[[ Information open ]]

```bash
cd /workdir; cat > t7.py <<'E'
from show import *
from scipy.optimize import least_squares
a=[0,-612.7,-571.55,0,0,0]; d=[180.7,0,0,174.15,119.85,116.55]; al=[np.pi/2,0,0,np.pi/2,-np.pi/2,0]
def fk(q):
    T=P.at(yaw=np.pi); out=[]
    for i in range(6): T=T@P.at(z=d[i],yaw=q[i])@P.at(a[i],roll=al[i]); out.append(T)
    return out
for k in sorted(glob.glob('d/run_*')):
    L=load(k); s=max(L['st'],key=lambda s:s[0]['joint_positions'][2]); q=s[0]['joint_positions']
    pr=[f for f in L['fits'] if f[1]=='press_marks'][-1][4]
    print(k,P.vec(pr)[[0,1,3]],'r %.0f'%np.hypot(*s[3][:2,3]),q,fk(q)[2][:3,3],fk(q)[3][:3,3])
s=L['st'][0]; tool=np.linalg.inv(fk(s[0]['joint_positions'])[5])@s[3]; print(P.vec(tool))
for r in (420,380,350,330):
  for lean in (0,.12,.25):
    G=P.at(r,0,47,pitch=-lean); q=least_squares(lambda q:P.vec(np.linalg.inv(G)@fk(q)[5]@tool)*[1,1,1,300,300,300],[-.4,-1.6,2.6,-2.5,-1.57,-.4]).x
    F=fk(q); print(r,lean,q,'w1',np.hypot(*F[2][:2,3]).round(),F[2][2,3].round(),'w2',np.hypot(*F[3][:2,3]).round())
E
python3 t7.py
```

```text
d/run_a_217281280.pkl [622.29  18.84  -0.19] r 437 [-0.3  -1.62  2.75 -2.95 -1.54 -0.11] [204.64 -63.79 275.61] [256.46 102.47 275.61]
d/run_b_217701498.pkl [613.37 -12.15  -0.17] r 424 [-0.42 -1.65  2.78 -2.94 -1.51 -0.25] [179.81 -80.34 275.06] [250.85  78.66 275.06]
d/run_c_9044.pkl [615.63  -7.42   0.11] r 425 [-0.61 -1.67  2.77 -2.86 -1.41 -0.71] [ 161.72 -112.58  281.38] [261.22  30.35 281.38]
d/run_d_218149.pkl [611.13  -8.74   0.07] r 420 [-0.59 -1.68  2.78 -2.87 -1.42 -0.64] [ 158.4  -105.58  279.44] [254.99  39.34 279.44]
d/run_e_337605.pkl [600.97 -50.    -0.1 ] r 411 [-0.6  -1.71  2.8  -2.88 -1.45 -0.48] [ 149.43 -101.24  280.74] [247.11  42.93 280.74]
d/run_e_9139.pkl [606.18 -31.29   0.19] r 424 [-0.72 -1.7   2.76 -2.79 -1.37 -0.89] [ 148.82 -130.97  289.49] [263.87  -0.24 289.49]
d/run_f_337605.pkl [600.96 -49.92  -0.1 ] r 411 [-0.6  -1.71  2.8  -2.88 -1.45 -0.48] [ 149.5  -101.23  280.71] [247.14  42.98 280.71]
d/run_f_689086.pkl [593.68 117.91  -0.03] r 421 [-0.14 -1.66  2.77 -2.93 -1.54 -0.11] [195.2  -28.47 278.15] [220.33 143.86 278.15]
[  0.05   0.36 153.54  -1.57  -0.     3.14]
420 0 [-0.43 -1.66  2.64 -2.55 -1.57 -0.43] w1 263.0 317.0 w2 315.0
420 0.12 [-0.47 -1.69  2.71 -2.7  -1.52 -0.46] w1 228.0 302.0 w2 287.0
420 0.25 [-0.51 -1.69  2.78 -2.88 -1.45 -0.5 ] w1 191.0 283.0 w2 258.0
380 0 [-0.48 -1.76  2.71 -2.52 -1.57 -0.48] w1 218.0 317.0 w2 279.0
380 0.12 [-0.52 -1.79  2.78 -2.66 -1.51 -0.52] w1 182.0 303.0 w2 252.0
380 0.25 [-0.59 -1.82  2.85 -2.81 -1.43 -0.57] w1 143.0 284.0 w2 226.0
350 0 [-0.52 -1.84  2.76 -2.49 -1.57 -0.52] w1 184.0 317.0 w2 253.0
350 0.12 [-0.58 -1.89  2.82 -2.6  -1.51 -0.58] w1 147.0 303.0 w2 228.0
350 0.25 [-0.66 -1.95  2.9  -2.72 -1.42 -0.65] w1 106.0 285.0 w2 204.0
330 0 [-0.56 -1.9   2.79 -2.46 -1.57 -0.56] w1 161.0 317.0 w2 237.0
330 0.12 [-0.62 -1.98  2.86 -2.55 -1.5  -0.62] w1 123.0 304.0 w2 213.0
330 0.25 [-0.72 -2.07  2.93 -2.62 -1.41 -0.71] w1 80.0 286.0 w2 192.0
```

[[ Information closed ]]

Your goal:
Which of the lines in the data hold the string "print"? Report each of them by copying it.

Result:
    print(k,P.vec(pr)[[0,1,3]],'r %.0f'%np.hypot(*s[3][:2,3]),q,fk(q)[2][:3,3],fk(q)[3][:3,3])
s=L['st'][0]; tool=np.linalg.inv(fk(s[0]['joint_positions'])[5])@s[3]; print(P.vec(tool))
    F=fk(q); print(r,lean,q,'w1',np.hypot(*F[2][:2,3]).round(),F[2][2,3].round(),'w2',np.hypot(*F[3][:2,3]).round())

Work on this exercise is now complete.